'Oz The Great And Powerful' Review: A Sam Raimi Movie Wrapped Inside A Disney Movie

Oz the Great and Powerful, Sam Raimi's first Disney film, is oddly two-faced. Here we have a director who made his name with low budget horror, who became a household name when he infused the superhero genre with his do-it-yourself, energetic visual style. And then there's Oz, a massive film that gives Raimi the most toys he's ever had to play with, but also the commitment to make a movie that's fun for all ages. The result is a Sam Raimi movie wrapped up tightly in a Disney package. And the Raimi elements are willing themselves out.

There's not a frame of Oz The Great and Powerful that doesn't bear Raimi's mark. The production design, the camera moves, the pulpy performances, everything screams his name. I mean, the movie is basically Army of Darkness, right? (Normal guy lands in magical land, is forced to go on quest to save that land.) But just when you see that kinetic, signature style starting to unleash, the story forces the film back into its Disney shell to play to the masses. We're left with a film that's entertaining, a little scarier than you'd expect, but extremely inconsistent.

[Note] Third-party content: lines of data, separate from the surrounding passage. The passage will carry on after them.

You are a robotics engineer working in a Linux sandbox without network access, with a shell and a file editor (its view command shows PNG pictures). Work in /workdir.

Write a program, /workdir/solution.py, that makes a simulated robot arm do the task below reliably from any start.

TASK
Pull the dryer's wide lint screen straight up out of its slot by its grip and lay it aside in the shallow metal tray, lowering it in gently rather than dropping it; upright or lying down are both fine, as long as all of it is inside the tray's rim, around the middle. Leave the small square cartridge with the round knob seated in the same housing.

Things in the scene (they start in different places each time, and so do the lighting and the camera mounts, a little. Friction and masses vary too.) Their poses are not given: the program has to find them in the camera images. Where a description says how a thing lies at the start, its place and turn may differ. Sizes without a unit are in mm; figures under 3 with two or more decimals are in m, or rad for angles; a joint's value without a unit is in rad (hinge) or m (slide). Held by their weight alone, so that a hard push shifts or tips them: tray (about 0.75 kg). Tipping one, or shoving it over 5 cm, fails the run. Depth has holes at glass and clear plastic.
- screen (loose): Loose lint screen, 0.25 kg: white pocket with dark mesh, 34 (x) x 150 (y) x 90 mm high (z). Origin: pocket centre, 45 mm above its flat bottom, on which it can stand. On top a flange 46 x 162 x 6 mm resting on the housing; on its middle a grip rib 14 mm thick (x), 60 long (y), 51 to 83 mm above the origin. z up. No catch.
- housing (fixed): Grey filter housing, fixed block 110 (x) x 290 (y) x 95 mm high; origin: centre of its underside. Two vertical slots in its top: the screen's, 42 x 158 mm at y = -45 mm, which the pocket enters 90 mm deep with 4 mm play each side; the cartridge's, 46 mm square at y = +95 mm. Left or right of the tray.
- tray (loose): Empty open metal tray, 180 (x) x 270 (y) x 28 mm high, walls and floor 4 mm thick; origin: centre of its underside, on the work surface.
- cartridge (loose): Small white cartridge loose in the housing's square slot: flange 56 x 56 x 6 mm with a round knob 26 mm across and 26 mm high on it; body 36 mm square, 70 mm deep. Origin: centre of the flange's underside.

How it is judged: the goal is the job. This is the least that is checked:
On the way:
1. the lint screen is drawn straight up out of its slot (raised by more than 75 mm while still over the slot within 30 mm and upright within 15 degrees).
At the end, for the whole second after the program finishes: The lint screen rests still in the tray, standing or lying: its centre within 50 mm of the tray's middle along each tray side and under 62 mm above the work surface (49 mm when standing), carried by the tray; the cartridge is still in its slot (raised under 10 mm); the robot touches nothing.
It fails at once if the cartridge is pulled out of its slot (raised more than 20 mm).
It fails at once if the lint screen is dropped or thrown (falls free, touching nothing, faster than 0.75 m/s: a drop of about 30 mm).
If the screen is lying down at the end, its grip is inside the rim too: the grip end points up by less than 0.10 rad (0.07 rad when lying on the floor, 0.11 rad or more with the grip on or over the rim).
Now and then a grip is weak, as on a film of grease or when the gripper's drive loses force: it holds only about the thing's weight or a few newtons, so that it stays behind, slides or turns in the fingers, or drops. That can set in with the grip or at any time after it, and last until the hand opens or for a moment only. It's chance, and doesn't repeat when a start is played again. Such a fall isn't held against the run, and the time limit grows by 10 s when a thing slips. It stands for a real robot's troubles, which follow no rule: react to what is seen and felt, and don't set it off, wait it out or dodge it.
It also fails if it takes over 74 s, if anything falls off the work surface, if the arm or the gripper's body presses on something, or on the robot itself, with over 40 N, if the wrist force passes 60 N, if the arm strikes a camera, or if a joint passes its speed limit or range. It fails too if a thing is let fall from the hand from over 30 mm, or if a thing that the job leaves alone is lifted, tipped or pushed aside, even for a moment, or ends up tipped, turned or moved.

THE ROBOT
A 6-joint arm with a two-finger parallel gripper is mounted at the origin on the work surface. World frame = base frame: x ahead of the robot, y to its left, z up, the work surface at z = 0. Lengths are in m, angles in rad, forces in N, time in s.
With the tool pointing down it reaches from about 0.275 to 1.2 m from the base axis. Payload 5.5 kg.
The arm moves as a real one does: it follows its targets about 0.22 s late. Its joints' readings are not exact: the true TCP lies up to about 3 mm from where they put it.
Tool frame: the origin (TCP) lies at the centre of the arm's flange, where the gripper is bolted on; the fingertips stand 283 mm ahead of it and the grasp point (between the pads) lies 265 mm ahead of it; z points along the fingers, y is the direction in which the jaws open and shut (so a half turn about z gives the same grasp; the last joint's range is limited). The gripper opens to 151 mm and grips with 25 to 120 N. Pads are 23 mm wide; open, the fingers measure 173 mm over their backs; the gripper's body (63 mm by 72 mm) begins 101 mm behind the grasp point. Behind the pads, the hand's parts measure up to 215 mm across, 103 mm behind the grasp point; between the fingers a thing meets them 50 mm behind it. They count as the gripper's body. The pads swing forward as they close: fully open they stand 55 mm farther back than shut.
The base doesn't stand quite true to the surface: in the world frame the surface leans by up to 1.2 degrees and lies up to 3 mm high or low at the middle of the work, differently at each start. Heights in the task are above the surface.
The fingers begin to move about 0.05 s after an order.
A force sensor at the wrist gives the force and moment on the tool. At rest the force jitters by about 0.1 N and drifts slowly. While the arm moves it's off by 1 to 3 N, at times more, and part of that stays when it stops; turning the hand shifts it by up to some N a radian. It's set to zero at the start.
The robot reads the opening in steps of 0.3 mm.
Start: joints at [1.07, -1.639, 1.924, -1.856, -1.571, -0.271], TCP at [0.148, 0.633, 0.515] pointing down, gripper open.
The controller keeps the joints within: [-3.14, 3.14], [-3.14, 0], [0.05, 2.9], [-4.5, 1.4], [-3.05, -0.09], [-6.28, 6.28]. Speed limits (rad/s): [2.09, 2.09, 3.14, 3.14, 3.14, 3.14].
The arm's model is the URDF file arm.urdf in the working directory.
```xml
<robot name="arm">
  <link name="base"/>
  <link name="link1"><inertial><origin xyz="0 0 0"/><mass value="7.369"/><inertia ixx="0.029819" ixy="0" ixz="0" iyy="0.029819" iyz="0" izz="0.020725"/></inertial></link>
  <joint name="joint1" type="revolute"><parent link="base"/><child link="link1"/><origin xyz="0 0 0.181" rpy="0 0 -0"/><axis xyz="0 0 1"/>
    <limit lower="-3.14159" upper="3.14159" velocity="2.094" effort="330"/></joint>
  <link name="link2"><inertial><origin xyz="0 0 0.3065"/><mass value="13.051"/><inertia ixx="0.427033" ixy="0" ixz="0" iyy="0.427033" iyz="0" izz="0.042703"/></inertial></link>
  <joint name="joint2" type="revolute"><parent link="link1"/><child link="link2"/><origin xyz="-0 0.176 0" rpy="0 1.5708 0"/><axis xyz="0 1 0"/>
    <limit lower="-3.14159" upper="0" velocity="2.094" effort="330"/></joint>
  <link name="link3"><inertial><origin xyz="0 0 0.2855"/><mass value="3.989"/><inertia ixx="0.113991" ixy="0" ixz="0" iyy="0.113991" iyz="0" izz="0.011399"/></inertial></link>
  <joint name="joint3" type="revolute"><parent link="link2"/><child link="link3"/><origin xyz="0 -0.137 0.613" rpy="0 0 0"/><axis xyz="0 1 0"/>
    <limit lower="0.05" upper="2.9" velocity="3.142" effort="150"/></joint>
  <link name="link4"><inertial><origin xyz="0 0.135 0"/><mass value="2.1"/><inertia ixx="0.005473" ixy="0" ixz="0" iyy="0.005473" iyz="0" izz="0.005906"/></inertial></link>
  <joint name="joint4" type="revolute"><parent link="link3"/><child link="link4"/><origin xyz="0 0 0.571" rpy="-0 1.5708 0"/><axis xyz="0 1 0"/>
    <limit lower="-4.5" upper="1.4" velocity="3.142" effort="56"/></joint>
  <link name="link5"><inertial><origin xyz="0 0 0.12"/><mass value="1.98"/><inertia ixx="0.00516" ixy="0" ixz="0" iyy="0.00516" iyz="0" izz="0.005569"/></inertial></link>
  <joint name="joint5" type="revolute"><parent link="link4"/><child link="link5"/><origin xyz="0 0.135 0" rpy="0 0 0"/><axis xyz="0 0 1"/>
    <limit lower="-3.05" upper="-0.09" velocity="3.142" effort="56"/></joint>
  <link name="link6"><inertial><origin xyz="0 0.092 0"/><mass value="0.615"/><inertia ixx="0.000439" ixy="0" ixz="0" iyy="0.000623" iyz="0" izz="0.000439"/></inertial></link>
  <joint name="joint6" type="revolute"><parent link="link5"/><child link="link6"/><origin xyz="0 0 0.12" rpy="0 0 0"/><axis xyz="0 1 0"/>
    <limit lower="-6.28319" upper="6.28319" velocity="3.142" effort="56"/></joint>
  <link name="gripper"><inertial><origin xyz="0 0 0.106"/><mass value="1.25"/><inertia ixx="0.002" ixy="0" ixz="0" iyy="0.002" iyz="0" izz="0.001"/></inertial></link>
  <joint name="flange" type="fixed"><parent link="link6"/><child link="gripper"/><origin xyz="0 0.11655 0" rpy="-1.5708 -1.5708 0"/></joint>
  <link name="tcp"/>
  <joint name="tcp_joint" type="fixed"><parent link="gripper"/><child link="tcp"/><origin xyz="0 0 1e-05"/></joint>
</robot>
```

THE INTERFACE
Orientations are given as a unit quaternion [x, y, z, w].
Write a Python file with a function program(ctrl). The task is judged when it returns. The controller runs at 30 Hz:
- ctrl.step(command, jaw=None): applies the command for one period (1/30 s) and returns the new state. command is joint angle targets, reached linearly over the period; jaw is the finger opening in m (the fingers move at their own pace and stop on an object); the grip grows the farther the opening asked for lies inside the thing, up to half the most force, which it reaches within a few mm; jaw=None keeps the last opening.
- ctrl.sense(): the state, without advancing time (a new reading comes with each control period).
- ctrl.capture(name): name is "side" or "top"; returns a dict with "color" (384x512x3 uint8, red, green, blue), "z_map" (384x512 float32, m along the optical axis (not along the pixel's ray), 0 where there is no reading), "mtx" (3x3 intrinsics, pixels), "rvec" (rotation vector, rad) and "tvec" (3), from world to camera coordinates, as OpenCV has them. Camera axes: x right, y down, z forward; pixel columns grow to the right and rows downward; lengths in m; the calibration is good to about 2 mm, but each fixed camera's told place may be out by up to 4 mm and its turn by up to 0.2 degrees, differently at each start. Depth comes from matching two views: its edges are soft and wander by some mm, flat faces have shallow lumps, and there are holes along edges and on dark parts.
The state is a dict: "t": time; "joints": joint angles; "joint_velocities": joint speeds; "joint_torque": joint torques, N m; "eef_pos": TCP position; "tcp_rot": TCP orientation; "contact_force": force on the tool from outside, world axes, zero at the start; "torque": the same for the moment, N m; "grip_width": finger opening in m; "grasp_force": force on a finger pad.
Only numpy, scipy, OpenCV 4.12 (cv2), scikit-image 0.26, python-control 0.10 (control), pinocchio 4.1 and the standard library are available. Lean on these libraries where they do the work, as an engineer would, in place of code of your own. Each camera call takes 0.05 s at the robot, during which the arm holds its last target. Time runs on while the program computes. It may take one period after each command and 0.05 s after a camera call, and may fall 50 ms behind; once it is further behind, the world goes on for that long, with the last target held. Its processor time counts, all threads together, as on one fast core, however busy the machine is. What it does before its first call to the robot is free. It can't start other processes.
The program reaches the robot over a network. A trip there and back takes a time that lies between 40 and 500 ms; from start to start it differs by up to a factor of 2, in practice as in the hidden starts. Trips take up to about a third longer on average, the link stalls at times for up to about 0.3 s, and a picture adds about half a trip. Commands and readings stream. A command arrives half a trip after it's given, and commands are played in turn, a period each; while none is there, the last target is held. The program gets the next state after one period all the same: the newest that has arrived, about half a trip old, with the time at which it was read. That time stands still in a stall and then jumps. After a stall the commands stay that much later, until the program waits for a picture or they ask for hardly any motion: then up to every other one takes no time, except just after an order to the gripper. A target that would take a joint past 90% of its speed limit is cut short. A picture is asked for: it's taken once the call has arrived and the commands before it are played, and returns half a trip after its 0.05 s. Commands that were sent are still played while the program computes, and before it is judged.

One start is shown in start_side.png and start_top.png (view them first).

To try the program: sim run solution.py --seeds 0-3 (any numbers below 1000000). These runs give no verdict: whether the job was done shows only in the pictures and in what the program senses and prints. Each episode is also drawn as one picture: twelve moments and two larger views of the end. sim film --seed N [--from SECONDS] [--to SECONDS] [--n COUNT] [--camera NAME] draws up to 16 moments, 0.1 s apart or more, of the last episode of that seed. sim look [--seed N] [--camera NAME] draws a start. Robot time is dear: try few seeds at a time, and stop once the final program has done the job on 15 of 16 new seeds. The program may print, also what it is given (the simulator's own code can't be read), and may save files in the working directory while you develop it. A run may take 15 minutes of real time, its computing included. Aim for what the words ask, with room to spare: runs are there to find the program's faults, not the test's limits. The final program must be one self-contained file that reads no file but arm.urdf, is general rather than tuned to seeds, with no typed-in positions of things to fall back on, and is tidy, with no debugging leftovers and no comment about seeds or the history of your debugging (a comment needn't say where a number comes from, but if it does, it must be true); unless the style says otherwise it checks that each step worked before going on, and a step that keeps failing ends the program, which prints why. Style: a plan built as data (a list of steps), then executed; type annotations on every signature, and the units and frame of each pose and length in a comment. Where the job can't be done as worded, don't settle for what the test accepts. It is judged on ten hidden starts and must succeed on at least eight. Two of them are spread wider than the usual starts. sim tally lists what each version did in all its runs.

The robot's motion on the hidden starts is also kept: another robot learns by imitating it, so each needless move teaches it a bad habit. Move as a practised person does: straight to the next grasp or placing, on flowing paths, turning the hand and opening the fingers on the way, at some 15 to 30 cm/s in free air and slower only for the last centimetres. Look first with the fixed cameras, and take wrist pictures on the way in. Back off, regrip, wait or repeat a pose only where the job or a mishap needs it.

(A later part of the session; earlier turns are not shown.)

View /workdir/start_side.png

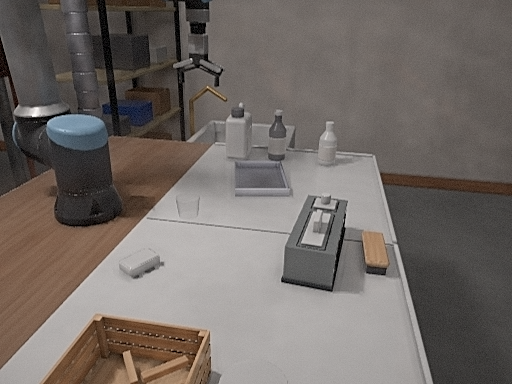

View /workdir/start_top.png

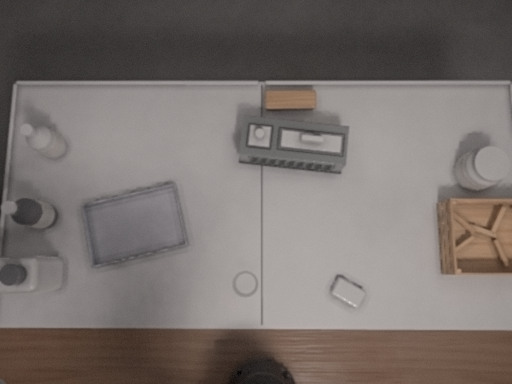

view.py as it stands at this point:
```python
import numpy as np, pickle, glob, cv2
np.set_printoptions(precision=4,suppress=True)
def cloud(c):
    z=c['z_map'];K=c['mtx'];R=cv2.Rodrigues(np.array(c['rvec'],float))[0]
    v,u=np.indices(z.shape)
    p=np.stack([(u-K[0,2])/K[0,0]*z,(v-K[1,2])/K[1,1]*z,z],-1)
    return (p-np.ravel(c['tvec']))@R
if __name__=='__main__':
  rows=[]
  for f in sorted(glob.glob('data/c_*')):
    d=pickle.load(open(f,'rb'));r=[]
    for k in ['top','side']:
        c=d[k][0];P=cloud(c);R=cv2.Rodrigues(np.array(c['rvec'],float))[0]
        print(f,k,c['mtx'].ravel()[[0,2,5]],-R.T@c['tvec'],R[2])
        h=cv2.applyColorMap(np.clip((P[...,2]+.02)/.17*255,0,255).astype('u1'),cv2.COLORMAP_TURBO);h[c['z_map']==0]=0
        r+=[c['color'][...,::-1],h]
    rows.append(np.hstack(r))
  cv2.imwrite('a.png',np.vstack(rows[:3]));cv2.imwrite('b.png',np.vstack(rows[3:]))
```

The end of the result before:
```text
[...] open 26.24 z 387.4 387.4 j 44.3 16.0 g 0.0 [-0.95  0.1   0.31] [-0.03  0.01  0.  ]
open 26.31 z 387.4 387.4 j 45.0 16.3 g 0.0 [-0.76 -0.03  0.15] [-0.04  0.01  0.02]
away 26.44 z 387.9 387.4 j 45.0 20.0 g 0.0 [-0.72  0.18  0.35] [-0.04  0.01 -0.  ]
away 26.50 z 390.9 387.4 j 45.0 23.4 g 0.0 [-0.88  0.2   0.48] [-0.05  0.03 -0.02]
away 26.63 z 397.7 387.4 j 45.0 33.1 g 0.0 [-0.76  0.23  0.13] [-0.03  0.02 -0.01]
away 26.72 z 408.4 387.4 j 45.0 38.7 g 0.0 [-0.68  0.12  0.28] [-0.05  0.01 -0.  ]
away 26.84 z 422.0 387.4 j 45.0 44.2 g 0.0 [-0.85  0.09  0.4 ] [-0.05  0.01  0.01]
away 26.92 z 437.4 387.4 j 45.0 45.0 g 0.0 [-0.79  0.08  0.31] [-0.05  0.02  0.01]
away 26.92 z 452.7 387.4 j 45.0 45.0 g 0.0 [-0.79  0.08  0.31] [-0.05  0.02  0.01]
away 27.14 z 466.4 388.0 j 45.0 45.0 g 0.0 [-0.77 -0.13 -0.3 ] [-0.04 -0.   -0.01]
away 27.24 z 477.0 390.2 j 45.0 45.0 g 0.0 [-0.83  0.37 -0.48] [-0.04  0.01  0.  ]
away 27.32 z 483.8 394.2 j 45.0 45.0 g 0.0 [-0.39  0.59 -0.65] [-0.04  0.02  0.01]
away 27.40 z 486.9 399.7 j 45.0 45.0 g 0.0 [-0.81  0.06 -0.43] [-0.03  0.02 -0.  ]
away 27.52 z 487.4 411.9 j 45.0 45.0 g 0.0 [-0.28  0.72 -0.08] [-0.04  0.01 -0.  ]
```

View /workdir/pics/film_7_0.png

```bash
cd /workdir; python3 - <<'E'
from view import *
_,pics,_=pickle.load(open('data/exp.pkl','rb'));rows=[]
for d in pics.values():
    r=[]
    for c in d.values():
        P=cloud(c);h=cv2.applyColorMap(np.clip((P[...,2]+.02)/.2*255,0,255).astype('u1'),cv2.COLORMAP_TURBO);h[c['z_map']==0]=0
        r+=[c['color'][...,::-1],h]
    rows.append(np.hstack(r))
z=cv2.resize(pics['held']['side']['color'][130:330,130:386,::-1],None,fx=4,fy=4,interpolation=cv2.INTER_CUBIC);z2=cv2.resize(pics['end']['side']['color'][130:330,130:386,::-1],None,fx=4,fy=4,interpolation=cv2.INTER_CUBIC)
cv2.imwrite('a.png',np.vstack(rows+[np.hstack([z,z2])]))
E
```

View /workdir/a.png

Much like the 1939 Wizard of Oz, Raimi's Oz the Great and Powerful starts in black and white and transitions to color. That's the first of many tributes this film will pay to the '39 masterpiece and the way the screenplay, by Mitchell Kapner and David Lindsay-Abaire, can do that while also telling a canonized prequel is one of this film's many charms.

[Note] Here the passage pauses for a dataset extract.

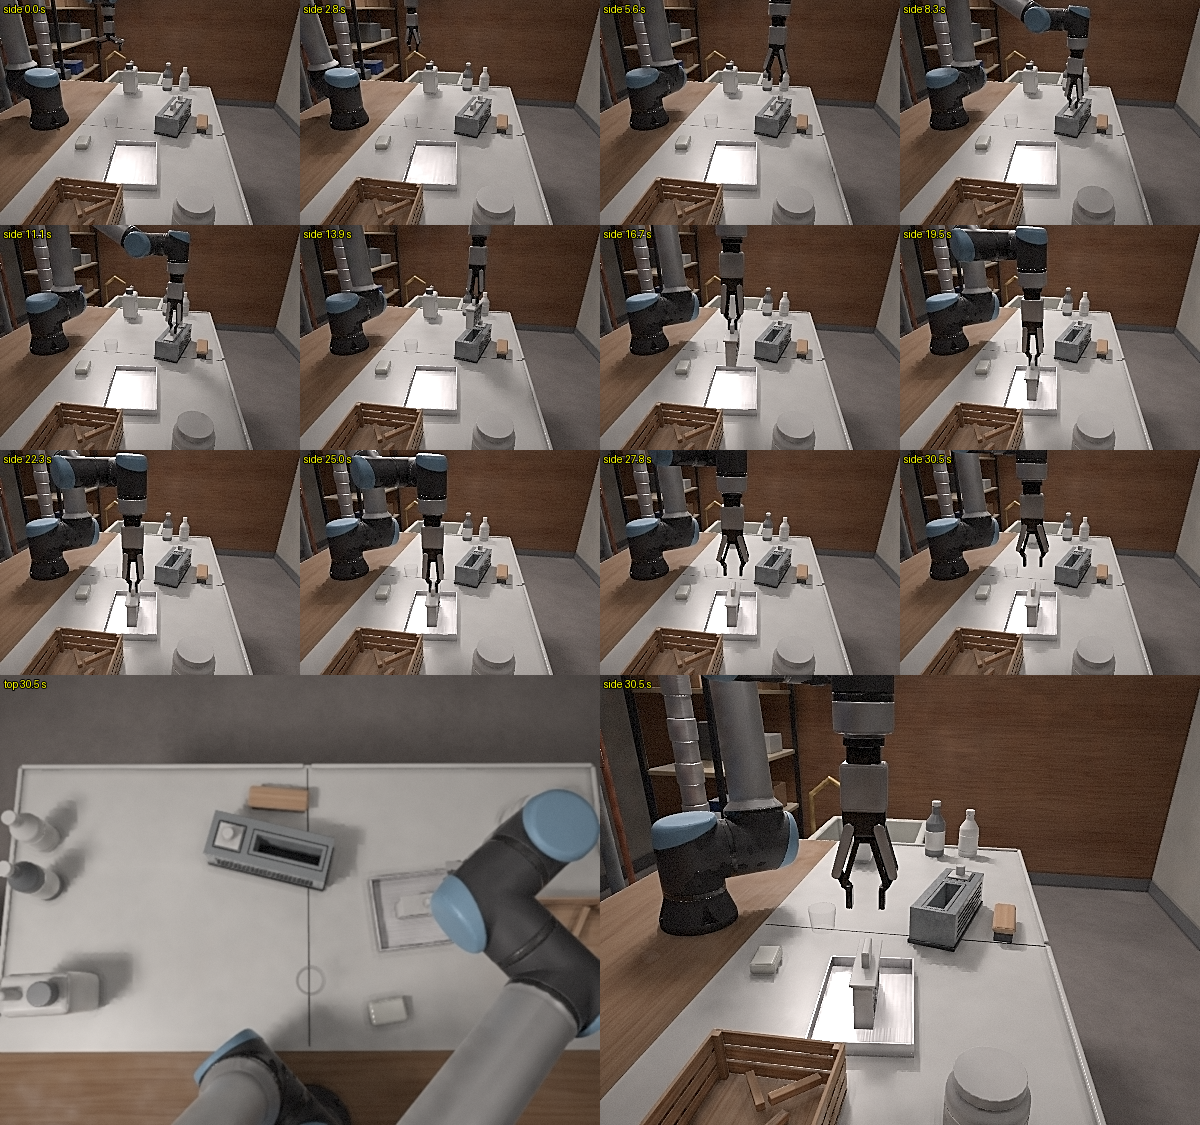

James Franco stars as Oz, a traveling circus magician whisked away in a tornado to the land of Oz. There, he meets three witches, Gilnda, Evanora and Theodora played by Michelle Williams, Rachel Weisz and Mila Kunis. They explain a prophecy about a wizard named Oz who would come and save the land from the Wicked Witch.

Franco's performance is very much like the film itself. At times it's elevated to something wonderful, but most of the time it's very straightforward. As for the three actresses, each has a blast with their role, particularly Weisz, but even their fun gets slightly bogged down by hokey dialogue.

The best bits of the film are when Sam Raimi is playing with his $200 million budget like he's making another Evil Dead movie. There are first person sequences, crazy vines jumping out at the viewer, impossible digital camera moves sweeping across vast lands. These things will bring a huge smile to the face not only of Raimi fans, but most movie fans.

Then the film will dodge into some long exposition, a crazy song, or a character introduction that feels slightly out of place and the momentum Raimi was building slows down. Over and over, the highs and the lows come. Thankfully the lows are never that low and the highs are pretty fantastic. It all builds up to both an exciting and surprising climax that beautifully balances the history of the franchise while also adding to it. Sam Raimi's Oz the Great and Powerful never quite fires on all cylinders, but it hums along at a speed that's steady enough you'll be happy you took the ride.